As Oliver Brown, an associate professor at the University of New South Wales, puts it


"LLMs are not models of brains, but of language itself, its patterns, structures, and probabilities. At heart their job description is incredibly simple: Given some text, they tell us what text comes next. It’s worth keeping front and center, however, that there is not always one right response."


AI is already changing the world of work, but that doesn’t mean it’s going to replace the need for people. 


Michael Littman, Professor of Computer Science at Brown University, believes that it will ultimately lead to new types of jobs for humans and increase the demand for roles like engineers and data scientists at all sorts of companies.

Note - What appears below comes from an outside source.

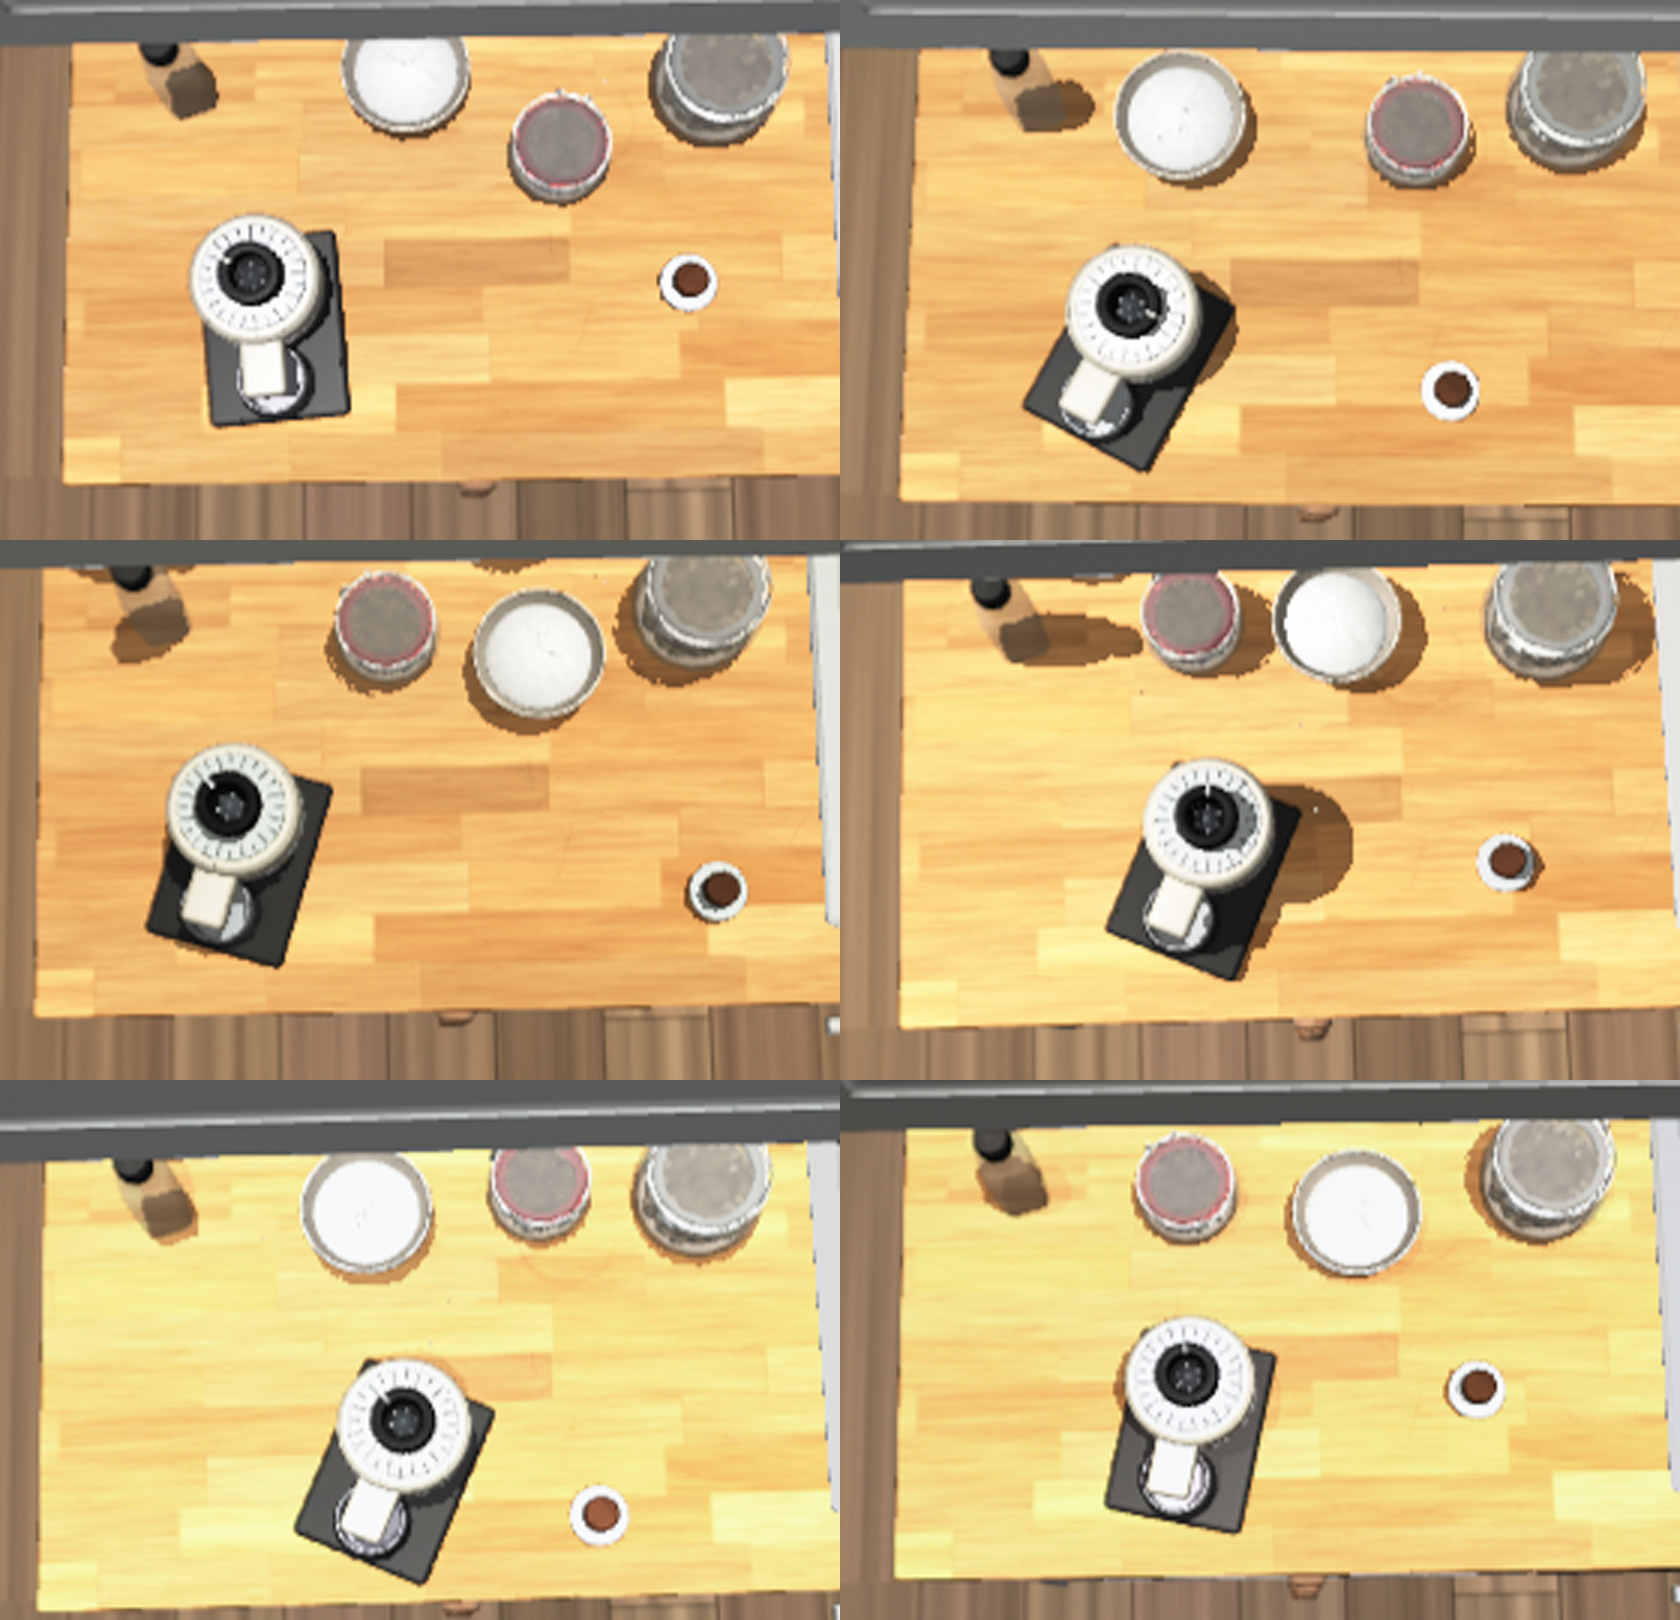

Law and accountancy firms are now using AI-based technologies to scour through reams of paperwork and data to identify patterns in lease contracts or suspicious transactions. Rather than replacing human work, this is said to be facilitating new insights and services. 

Other firms have been using AI to do things like creating company policies. HR experts have described the results as impressive but concluded that, “this technology works best as a support to the real people operating it, rather than a replacement.”


I asked OpenAI’s DALL·E to create an image incorporating early computer programming, AI and a time-traveling DeLorean

Back to the future...


LLMs like ChatGPT might mark the pinnacle of Grace Hopper’s ambition to break down the barriers of communication between humans and computers.


Back when Hopper was trying to get her idea off the ground, she believed that the concern over processing speed wasn’t the only factor driving resistance from her colleagues. The ‘high priests’, as she called them, were resistant to change because they wanted to guard their prestigious status as the exclusive few who were able to operate and program these complex new machines.

Of course, in the end Hopper’s initiative didn’t reduce the need for expertise: it created new specialisms which paved the way for the revolution in computing that followed.


The potential for LLMs may be even more exciting and transformative. Just as long as we don’t lose sight of how this technology works. And when it doesn’t.